A Ribbon of Life Through the Concrete of Houston

Flood Control’s Destructive Bayou Maintenance Will Lead to More Erosion, More Maintenance

Practices Fall Behind Standards Elsewhere

June 3, 2018

http://www.savebuffalobayou.org/?page_id=5324

Quote
For months we have been receiving complaints about the damage the Harris County Flood Control District is doing to Buffalo Bayou.

Citizens have been sending us video and photographs of contract workers dredging, banging, mucking, bulldozing, slamming and damming the channel and banks; dragging, cutting, and removing large trees, live trees, trees fallen against the banks, trees fallen in the woods.
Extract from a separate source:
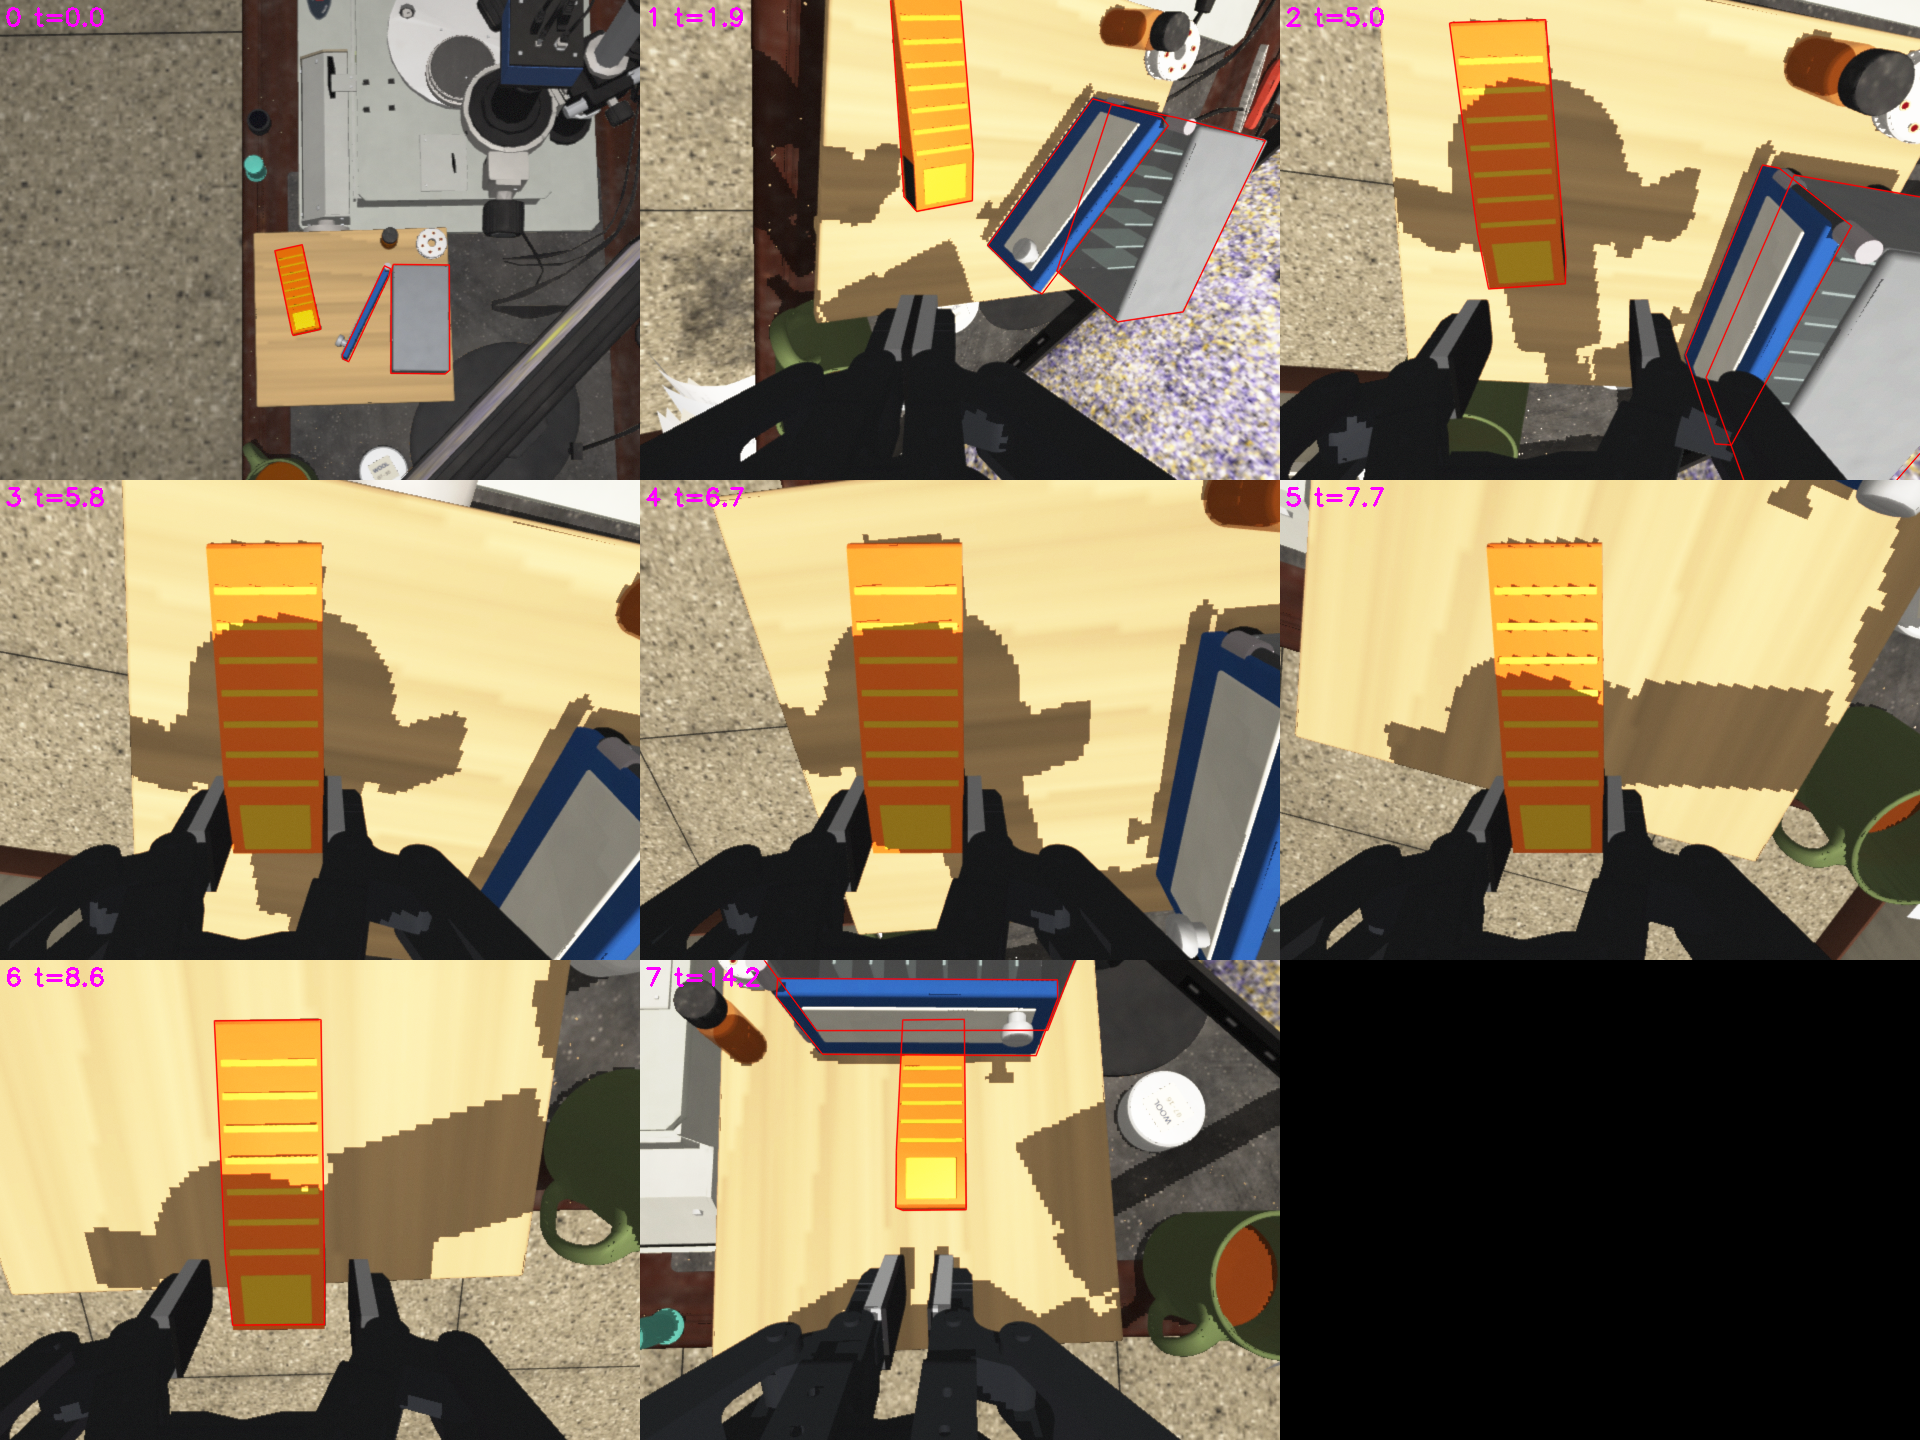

And now we have reports that they’ve done the same to Cypress Creek in northern Harris County.

The “maintenance” they have done – virtually clearing out the channel and banks — will lead to greater erosion and instability, more sediment and more flooding. And more costly maintenance.

Harvey and the flooding that followed left a huge amount of woody and other sorts of debris in our bayous, our natural drainage system. Buffalo Bayou, our main river, flows from its source in the Katy Prairie for some 53 miles east through the center of Houston, becoming the Houston Ship Channel and emptying into Galveston Bay. For much of that route, the 18,000-year-old bayou remains one of the few relatively natural streams in the city. It accumulated a lot of debris, logjams and snags during Harvey, as did Cypress Creek.
The Importance of Fallen Trees

There are trees along Buffalo Bayou, great tall trees in places, and they sometimes fall into it. Trees have been doing this on rivers for over a hundred million years. Trees, before and after they fall, are a crucial part of the river’s natural system. Overhanging trees shade the water, regulating the temperature. Their extensive roots, together with the roots of riparian plants, anchor the bank, protecting the bank from washing out. When trees fall into the channel, they continue to provide stability to the stream and its banks, trapping sediment, fortifying against and deflecting heavy flows, helping the channel to maintain a healthy width and depth and to form riffles and pools, helping the stream to restore itself more quickly after a flood, and providing food and habitat for the diversity of creatures large and small that sustain the bayou’s ecosystem.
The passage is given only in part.